UNITED STATES DISTRICT COURT FOR THE DISTRICT OF HAWAI`I
Oct 14, 2015
CIVIL NO. 15-00408 DKW-KSC (D. Haw. Oct. 14, 2015)

Opinion

CIVIL NO. 15-00408 DKW-KSC

10-14-2015

XAVIER FLORES, Plaintiff, v. THOMAS J. BRADY, Defendant.


ORDER DISMISSING COMPLAINT AND DENYING AS MOOT PLAINTIFF'S APPLICATION TO PROCEED WITHOUT PREPAYMENT OF FEES OR COSTS

INTRODUCTION

On October 8, 2015, Plaintiff pro se Xavier Flores filed a Complaint and Application to Proceed in District Court Without Prepaying Fees or Costs ("Application"). The Complaint vaguely asserts claims against Assistant United States Attorney ("AUSA") Thomas J. Brady. Because Flores does not state a claim against AUSA Brady and the Court is without jurisdiction, the Court DISMISSES the complaint with prejudice for failure to comply with Federal Rules of Civil Procedure 8, 12(b)(1) and 12(b)(6), and DENIES the Application as moot.

STANDARD OF REVIEW

Pursuant to 28 U.S.C. § 1915(e), the Court subjects every in forma pauperis proceeding to mandatory screening and orders the dismissal of the case if it is "frivolous or malicious," "fails to state a claim on which relief may be granted," or "seeks monetary relief against a defendant who is immune from such relief." 28 U.S.C. § 1915(e)(2)(B); Lopez v.

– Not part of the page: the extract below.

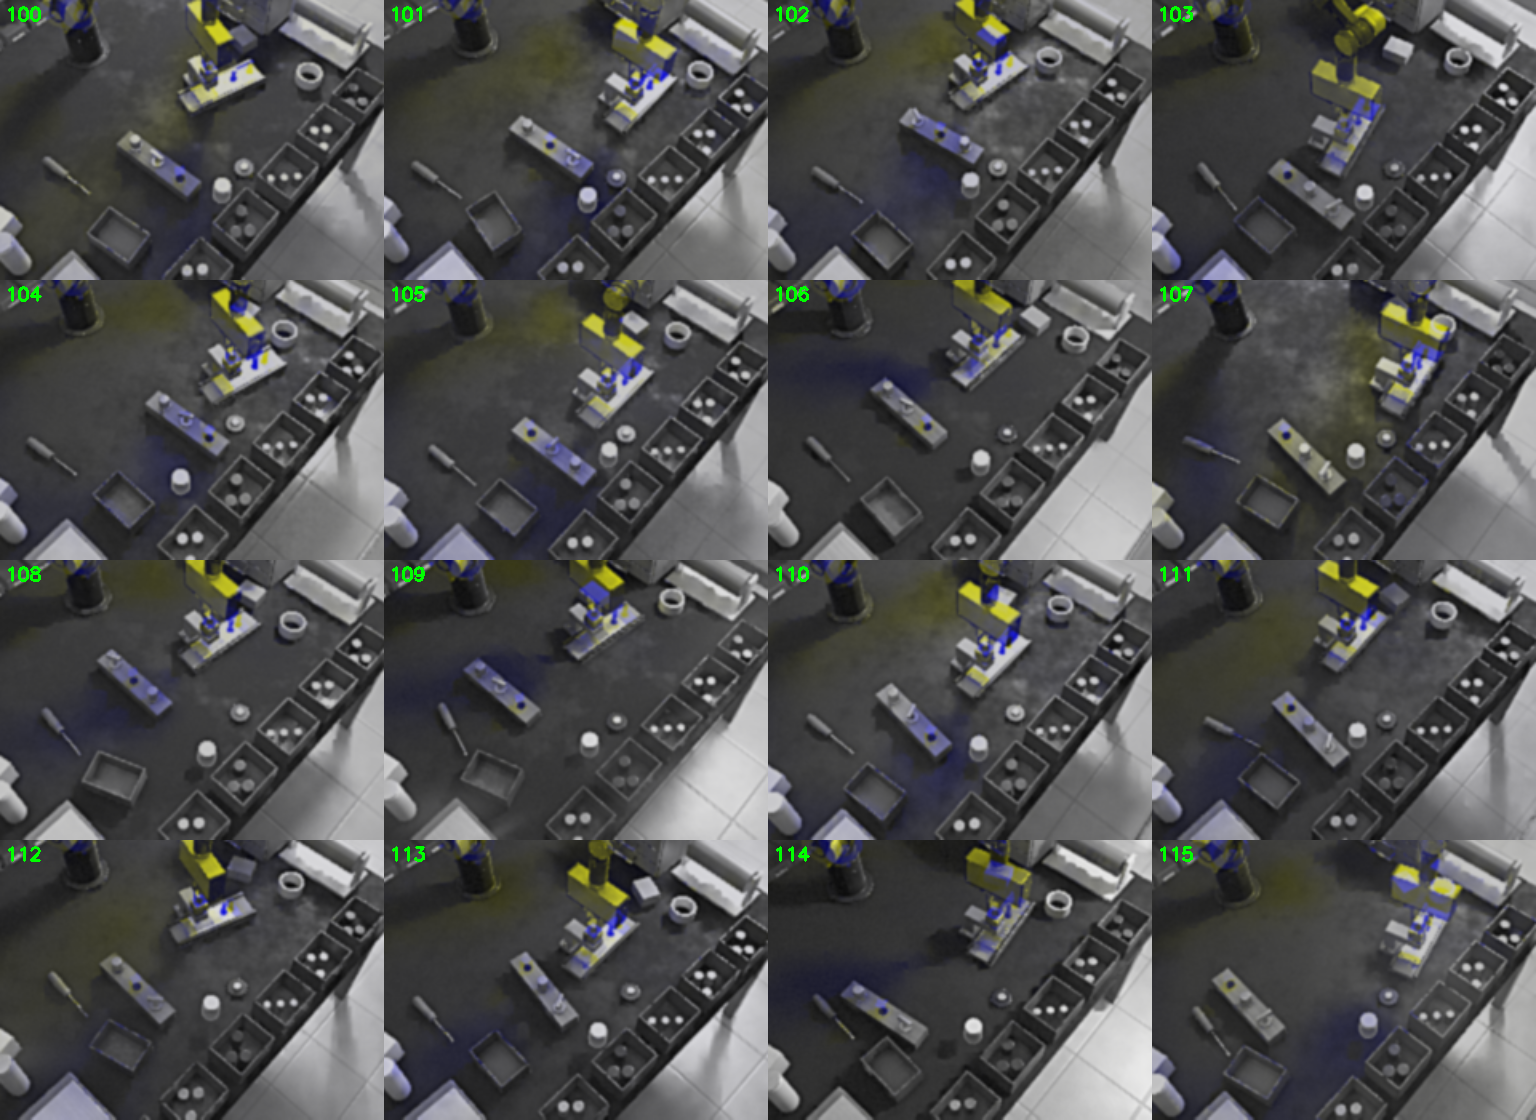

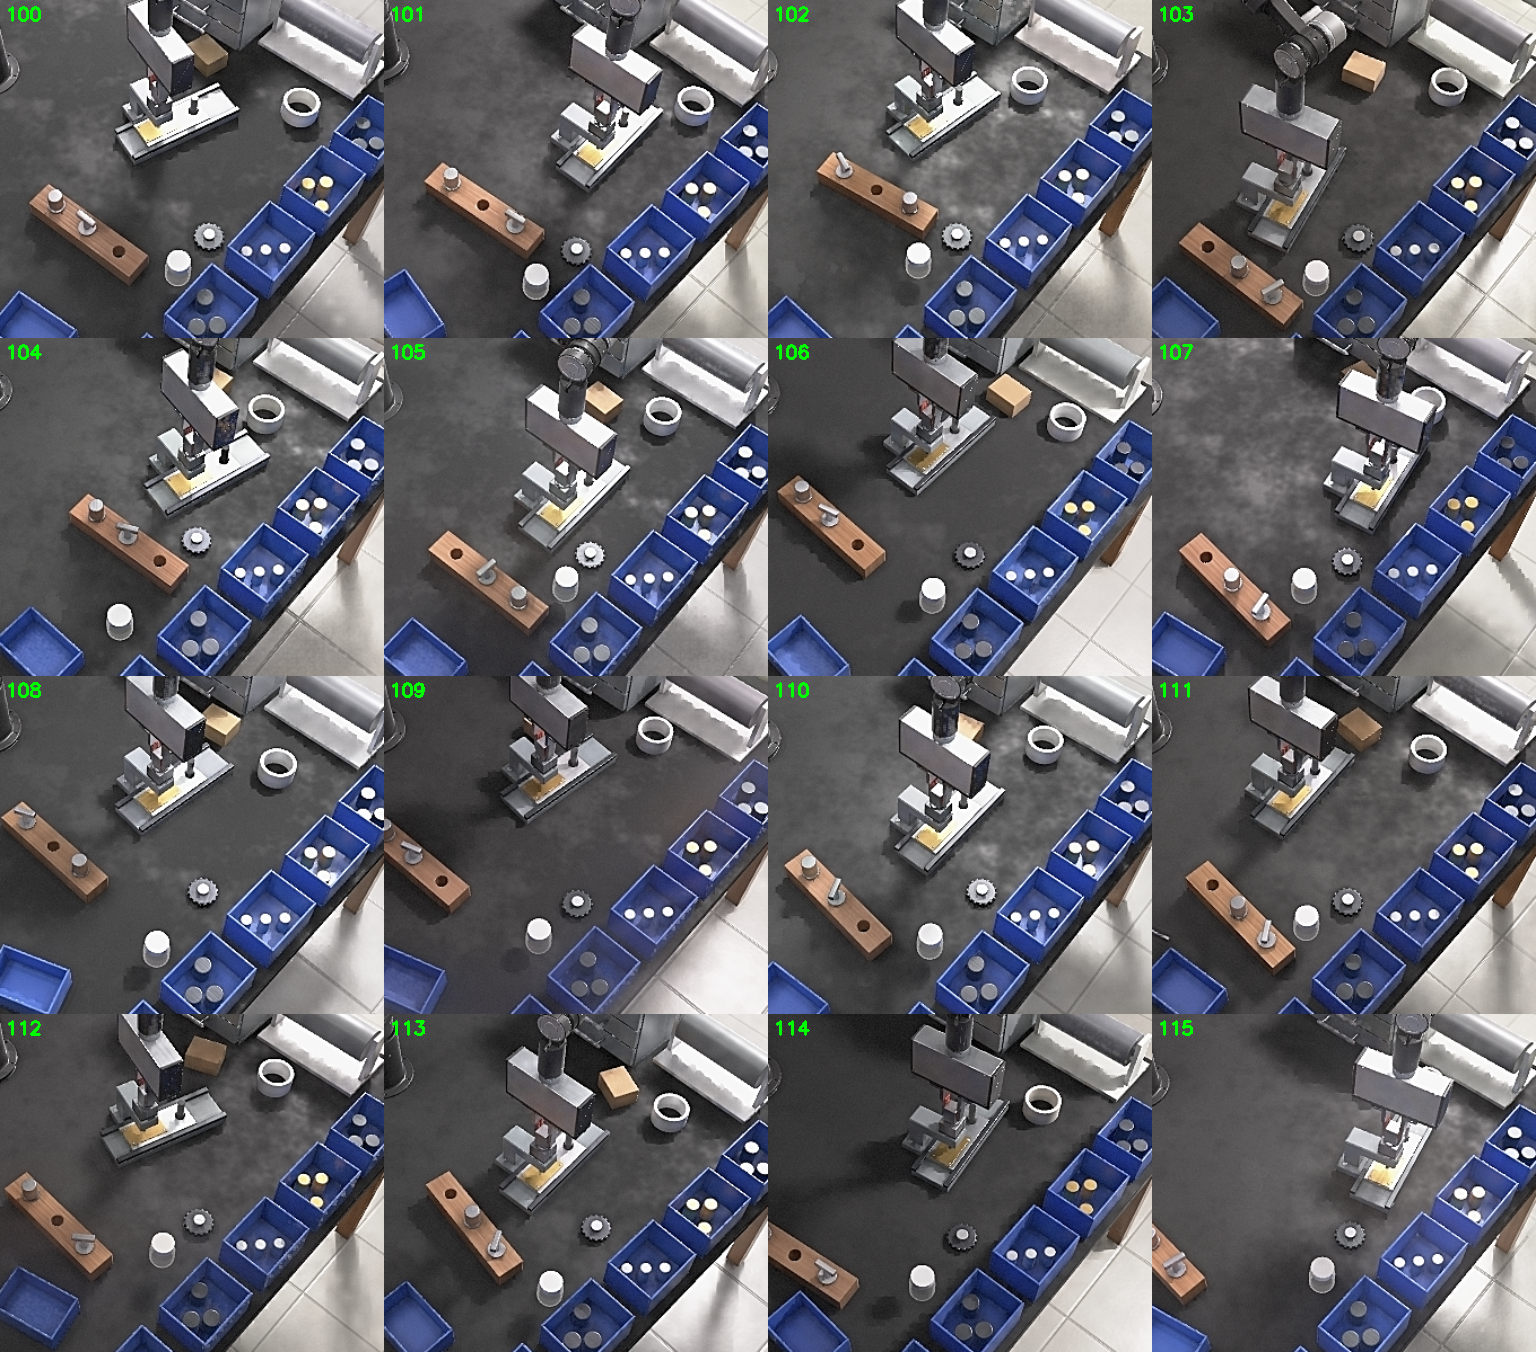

Smith, 203 F.3d 1122, 1126-27 (2000) (stating that 28 U.S.C. § 1915(e) "not only permits but requires" the court to sua sponte dismiss an in forma pauperis complaint that fails to state a claim).

Flores is proceeding pro se, and, therefore, the Court liberally construes his pleadings. See Eldridge v. Block, 832 F.2d 1132, 1137 (9th Cir. 1987) ("The Supreme Court has instructed the federal courts to liberally construe the 'inartful pleading' of pro se litigants.") (citing Boag v. MacDougall, 454 U.S. 364, 365 (1982) (per curiam)). The Court also recognizes that "[u]nless it is absolutely clear that no amendment can cure the defect . . . a pro se litigant is entitled to notice of the complaint's deficiencies and an opportunity to amend prior to dismissal of the action." Lucas v. Dep't of Corr., 66 F.3d 245, 248 (9th Cir. 1995). Nevertheless, the Court may dismiss a complaint pursuant to Federal Rule of Civil Procedure 12(b)(6) on its own motion. See Omar v. Sea-Land Serv., Inc., 813 F.2d 986, 991 (9th Cir. 1987) ("A trial court may dismiss a claim sua sponte under [Rule] 12(b)(6). Such a dismissal may be made without notice where the claimant cannot possibly win relief."); Ricotta v. Cal., 4 F. Supp. 2d 961, 968 n.7 (S.D. Cal. 1998) ("The Court can dismiss a claim sua sponte for a Defendant who has not filed a motion to dismiss under Fed. R. Civ. P. 12(b)(6).").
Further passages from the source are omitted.